A Phnom Penh court has convicted and sentenced seven former opposition activists in absentia for Facebook posts accusing Prime Minister Hun Sen of hiding Covid-19 deaths in 2020 and other posts about his time as a former Khmer Rouge district commander.

The Phnom Penh Municipal Court tried the seven activists — all of whom are overseas — in late August and announced its verdict for incitement on Thursday. The activists, who are former members of the dissolved Cambodia National Rescue Party, were sentenced to 18 months in prison and have to pay around $500 in fines each.

Judge Ouk Reth Kunthea also issued arrest warrants against the seven: Nou Sothea, who lives in Canada; Pech Sambo, from France; and Rin Roath, Run Chanthy, Mao Vibol, Sim Sophea and Neang Sokhun, all of whom live in Thailand.

During the trial on August 26, Chan Darith, the National Police’s bureau chief for investigations, said the seven activists had posted fake information about Covid-19 in March 2020, including that Hun Sen was concealing deaths caused by the virus. The police pointed to a post from Sothea claiming Hun Sen had a grudge against the ethnic Cham community in relation to members of the community who had returned from a religious festival in Malaysia and had tested positive for Covid-19.

The six others, police said, had posted similar content on social media and that if action wasn’t taken they “would have caused chaos in society.”

Rin Roath, one of the people convicted on Thursday, said the police would routinely send court orders to his parents’ home but that he didn’t not get a notification about the court trial.

The convictions showed that the government was using the courts to suppress free expression, he said, and that he rejected the conviction.

“I will not ask my lawyer to appeal this verdict because I don’t have hope in the court,” he said. “I think this is a politically motivated case and no matter whether I appeal, I still will not be able to win or get justice.”

Roath sought the services of opposition lawyer Sam Sokong, who said on Thursday that he did not attend the trial because he had not received a formal request from the defendants.

“I think the verdict to sentence [them] to 18 months in prison is heavy, and regarding the trial, my clients have not got information or summonses for the trial. Even though they are overseas, they have clear addresses here,” he said.

Mao Vibol, another defendant, said the court’s verdict was based on the decision of a politician. 

“[Even if] we appealed it won’t get us anything in return,” he said.

Cambodian courts have tried hundreds of activists, former politicians and supporters linked to the CNRP on a raft of charges. Currently, more than 130 defendants are facing trials for charges like incitement.

Chin Malin, a Ministry of Justice spokesperson, said that once an arrest warrant was issued it should generally be implemented immediately by the competent authorities and based on the court’s procedures.

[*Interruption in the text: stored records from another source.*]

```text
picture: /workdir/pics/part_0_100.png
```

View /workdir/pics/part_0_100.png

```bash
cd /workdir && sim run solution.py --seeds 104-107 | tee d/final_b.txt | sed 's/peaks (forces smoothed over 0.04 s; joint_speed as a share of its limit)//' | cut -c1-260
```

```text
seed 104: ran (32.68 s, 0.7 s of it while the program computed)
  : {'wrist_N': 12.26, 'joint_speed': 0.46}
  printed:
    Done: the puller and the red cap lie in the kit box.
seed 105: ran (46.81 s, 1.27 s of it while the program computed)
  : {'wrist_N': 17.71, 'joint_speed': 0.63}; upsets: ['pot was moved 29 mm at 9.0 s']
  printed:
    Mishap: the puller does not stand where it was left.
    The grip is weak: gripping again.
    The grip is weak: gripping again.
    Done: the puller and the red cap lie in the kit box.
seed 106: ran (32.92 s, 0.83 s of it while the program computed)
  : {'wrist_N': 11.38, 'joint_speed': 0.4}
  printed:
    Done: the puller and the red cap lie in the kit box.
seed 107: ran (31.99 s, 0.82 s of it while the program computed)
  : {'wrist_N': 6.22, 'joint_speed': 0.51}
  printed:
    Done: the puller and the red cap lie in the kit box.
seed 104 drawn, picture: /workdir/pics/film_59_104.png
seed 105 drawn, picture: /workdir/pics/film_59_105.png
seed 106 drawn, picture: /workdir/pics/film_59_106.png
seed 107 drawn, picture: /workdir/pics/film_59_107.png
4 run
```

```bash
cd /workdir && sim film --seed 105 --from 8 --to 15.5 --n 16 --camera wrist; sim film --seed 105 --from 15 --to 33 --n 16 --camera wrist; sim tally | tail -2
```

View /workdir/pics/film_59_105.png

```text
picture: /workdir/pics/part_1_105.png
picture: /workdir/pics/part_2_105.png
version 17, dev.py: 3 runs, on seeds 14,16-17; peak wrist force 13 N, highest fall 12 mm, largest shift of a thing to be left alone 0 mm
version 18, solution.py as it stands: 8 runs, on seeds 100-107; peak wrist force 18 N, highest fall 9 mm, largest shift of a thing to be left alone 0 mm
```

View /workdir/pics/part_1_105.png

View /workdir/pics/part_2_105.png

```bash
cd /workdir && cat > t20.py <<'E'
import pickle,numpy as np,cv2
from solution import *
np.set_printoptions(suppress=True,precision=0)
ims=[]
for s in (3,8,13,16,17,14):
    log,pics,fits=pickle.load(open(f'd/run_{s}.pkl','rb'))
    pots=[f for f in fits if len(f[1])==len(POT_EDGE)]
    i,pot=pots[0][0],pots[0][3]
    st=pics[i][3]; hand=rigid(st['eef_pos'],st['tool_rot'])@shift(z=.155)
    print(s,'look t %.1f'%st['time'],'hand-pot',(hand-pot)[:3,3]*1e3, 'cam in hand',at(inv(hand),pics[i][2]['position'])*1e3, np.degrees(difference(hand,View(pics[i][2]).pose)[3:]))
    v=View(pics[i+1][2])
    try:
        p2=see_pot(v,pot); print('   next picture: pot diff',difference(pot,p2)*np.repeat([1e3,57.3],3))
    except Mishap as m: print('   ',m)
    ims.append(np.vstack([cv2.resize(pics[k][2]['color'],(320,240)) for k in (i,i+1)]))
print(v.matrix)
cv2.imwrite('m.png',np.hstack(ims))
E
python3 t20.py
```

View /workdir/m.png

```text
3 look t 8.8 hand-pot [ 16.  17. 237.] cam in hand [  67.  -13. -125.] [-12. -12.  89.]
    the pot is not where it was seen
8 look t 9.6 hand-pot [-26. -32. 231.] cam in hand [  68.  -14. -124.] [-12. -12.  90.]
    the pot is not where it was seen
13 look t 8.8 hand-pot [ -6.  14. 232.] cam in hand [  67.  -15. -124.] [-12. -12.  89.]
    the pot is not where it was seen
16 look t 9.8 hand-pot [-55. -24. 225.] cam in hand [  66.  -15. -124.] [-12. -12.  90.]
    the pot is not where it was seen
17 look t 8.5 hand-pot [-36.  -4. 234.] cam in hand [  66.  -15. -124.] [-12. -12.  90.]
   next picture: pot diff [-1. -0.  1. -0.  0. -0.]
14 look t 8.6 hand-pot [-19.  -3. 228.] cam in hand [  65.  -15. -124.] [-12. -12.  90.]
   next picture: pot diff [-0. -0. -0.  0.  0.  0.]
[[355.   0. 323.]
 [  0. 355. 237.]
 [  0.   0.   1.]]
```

He said the country would use all means to bring back people convicted by the courts using cooperation with friendly countries and diplomacy.

“The procedure to bring the offenders who have escaped to other countries after sentencing is done through agreements in the criminal field, through diplomatic mechanisms and cooperation between friendly countries as well as regional cooperation,” Malin said.

CNRP leader Mu Sochua wanted to return to the country earlier this year to face trial on a number of charges including plotting an attack against the country, but the Cambodian government refused to issue her a visa. The government had canceled her and other senior opposition leaders’ Cambodian passports.

The government extradited Sam Sokha, a resident of Kampong Speu, in 2018 from Thailand after she was convicted for throwing a shoe at a CPP billboard with Hun Sen’s image. A fixer working for RT news agency in December 2018 was also arrested in Thailand and extradited after the fixer had assisted on a documentary about child sex trafficking in Phnom Penh.